Varga House: An Evolving Home of Art and Design
/My connection with the Varga House spans many years. You could say that it began in the summer of 1985 when George Varga and I were assigned to be freshman roommates at RISD. George majored in illustration, and I in architecture. Sondae, George's wife, and my wife, Caroline, also attended RISD. We’ve stayed close to the Vargas all these years, settling down and raising our kids in the same town. In 2001 George and Sondae bought a modernist interpretation of a Cape House in Needham and set to work making it their own.
The original designer, an architect and model builder, envisioned the house as a modern take on the traditional Cape House. In 2007, the Vargas enlisted my help for a renovation. This involved converting unfinished space above the garage into two bedrooms for their daughters and adding a bathroom to an underutilized second-floor deck. The process was fun and gave me insights into their ideas about space, surfaces, color and overall ambiance.
There are a few unique design features to the original house which are at once wonderfully original, as well as challenging, and even somewhat problematic from a design and maintenance perspective. The skylight on the south side of the length of the ridge requires occasional maintenance, but brings light deep into the second floor spaces, the main stair and the kitchen as well. The stair is a kind of “switch back” trail that pulls you up along the underside of the cape style gable, providing a series of unfolding vistas as you ascend and descend. The “slot” is the area of the house that was most problematic. Designed literally as a cleaving of the main gabled volume, it originally housed a roof deck facing south and a long skylit space facing north. To the east of the slot were the second floor living spaces, and to the west was unfinished space above the garage. This shell space, and the "slot" itself, while initially challenging, became the focus of our design efforts to add bedrooms and a bathroom.
The existing gable end-wall of the shell space was conveniently appointed with two windows on either side of the centerline of the ridge. The space between the windows was the perfect place to add a new stud wall to create two bedrooms, but what to do about the asymmetric skylight at the ridge itself? If the new wall ran all the way up to the ridge, the skylight would bring light into the south facing room but not the north facing room. The solution was to puncture the top of the new wall with small windows corresponding to the spaces between the roof rafters that pierced the skylight cavity, thus allowing borrowed light from the south bedroom into the north bedroom.
The seldom-used deck in the slot area was replaced with a bathroom, and the plexiglass slot roof was upgraded to modern operable skylights, creating a functional home office for George.
Throughout their home transformation, the Vargas have been avid art collectors, incorporating pieces by me, Caroline, and other artists. This process had a head start of sorts with paintings by Hungarian artists Ezust Gyorgy and Bolgar, gifts from Georges parents. These relatively large works set the stage for an ongoing evolution of the function, look and place of art in their home. Over the years they’ve collected dozens of pieces of mine and Caroline’s work and are often talking about how various corners of their home might evolve and change.
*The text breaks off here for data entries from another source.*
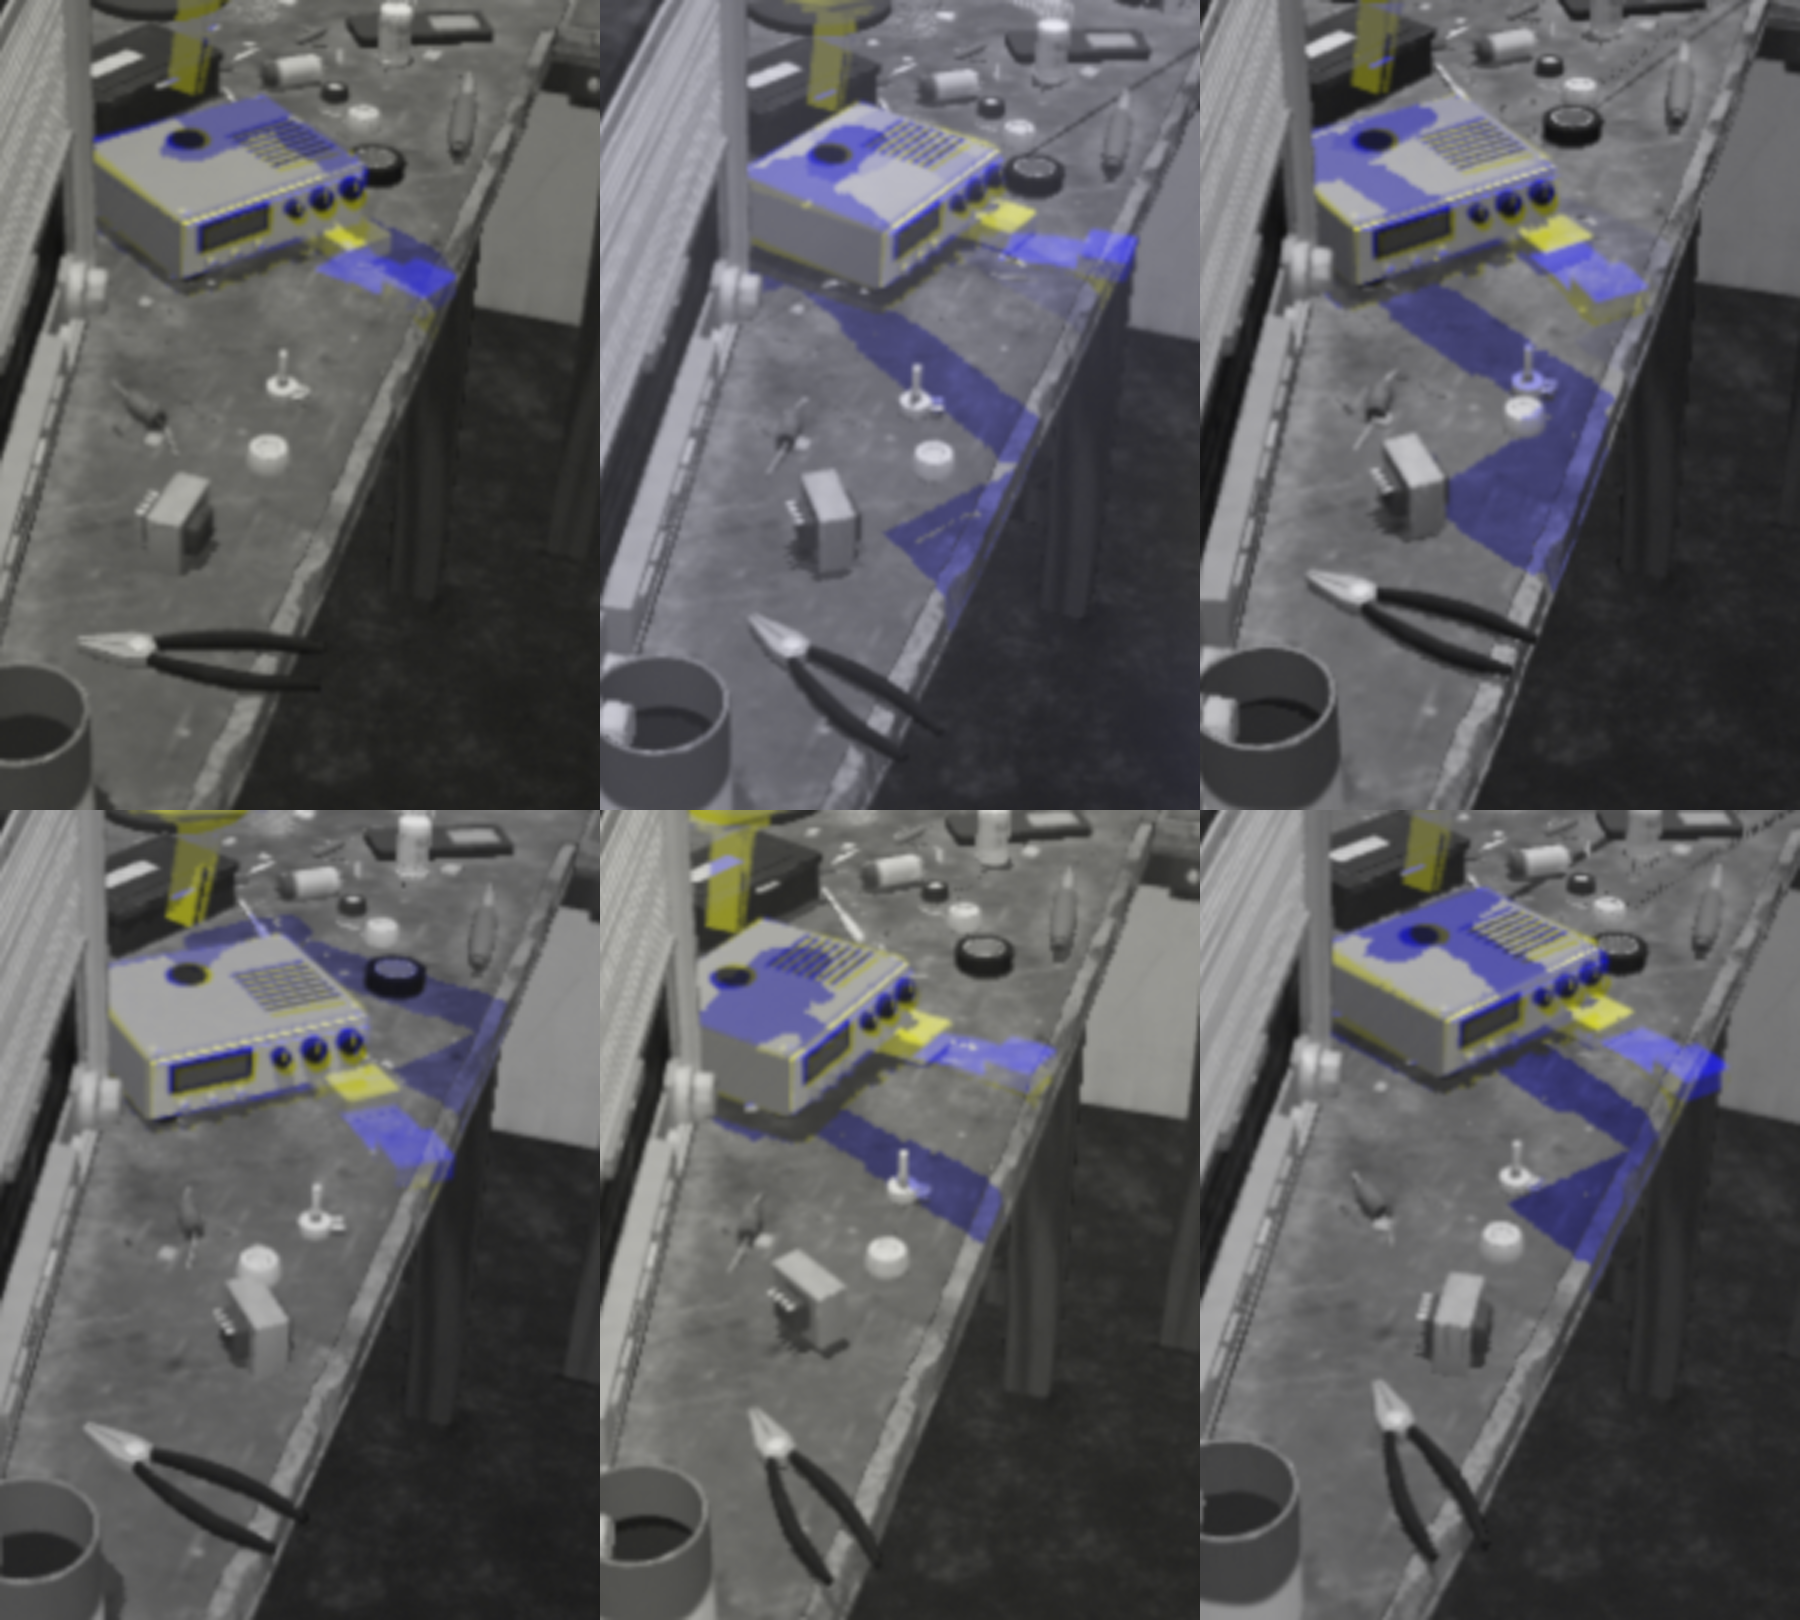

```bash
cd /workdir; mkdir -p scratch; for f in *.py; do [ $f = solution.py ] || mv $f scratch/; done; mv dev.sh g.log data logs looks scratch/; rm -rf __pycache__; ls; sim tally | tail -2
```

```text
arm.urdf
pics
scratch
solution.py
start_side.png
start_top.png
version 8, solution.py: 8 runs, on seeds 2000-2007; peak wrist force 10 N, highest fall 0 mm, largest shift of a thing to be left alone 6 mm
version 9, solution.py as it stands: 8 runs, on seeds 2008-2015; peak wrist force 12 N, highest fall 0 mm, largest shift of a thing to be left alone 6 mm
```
There are so many things that I’ve learned by watching the Vargas continue to transform the living spaces, making various architectural modifications and shaping the ambiance of the rooms with careful art and furniture choices and placement. Here are a few things I’ve picked up from them over the years.
Symmetry is not the be all end all. In fact, if you aren’t living in a Palladian villa, its probably easier to achieve an harmonious feel with an asymmetrical approach to room and wall composition. Over the years, they've mastered the art of asymmetry, emphasizing the importance of achieving a dynamic variety without strict symmetry.
Grouping, grouping, grouping. One of Sondae's talents is skillfully grouping paintings, sculpture, and furniture to create harmony. A large painting meant to convey calm, and help one breath, like my “White Dory” painting in their TV room, may not necessarily be out of place next to a tiny wood block print of bees by Caroline and a modernist textile pattern. A simple building elevation monoprint is transformed next to a collection of sculptural elements. Two small abstracts that suggest small vase-like vessels might be stronger with a vase that echoes the color palette in the room and brings a counterpoint to the rectangular frame of the adjacent abstracts.
No art is too small for a space and no space is too small for art. Words to live by. Caroline and I occasionally make tiny paintings of say 4” x 4”. Proportionally they are “chunky” and can usually stand up by themselves on a table shelf or desk, acting as both painting and sculpture.
Where do you want to be? If I have one challenge with the Varga House, it’s that I want to be in every room at the same time. Every corner of it is inviting. Every seat has a purpose. Somehow they manage to pair furniture and art perfectly and it makes me want to grab a book and a coffee and just be.
The Varga’s house will surely continue to evolve, and Caroline and I will continue to make art. Nothing stays the same for long except perhaps our need to find a place to be, if only for a few minutes, in a place that invites us in and holds us a while.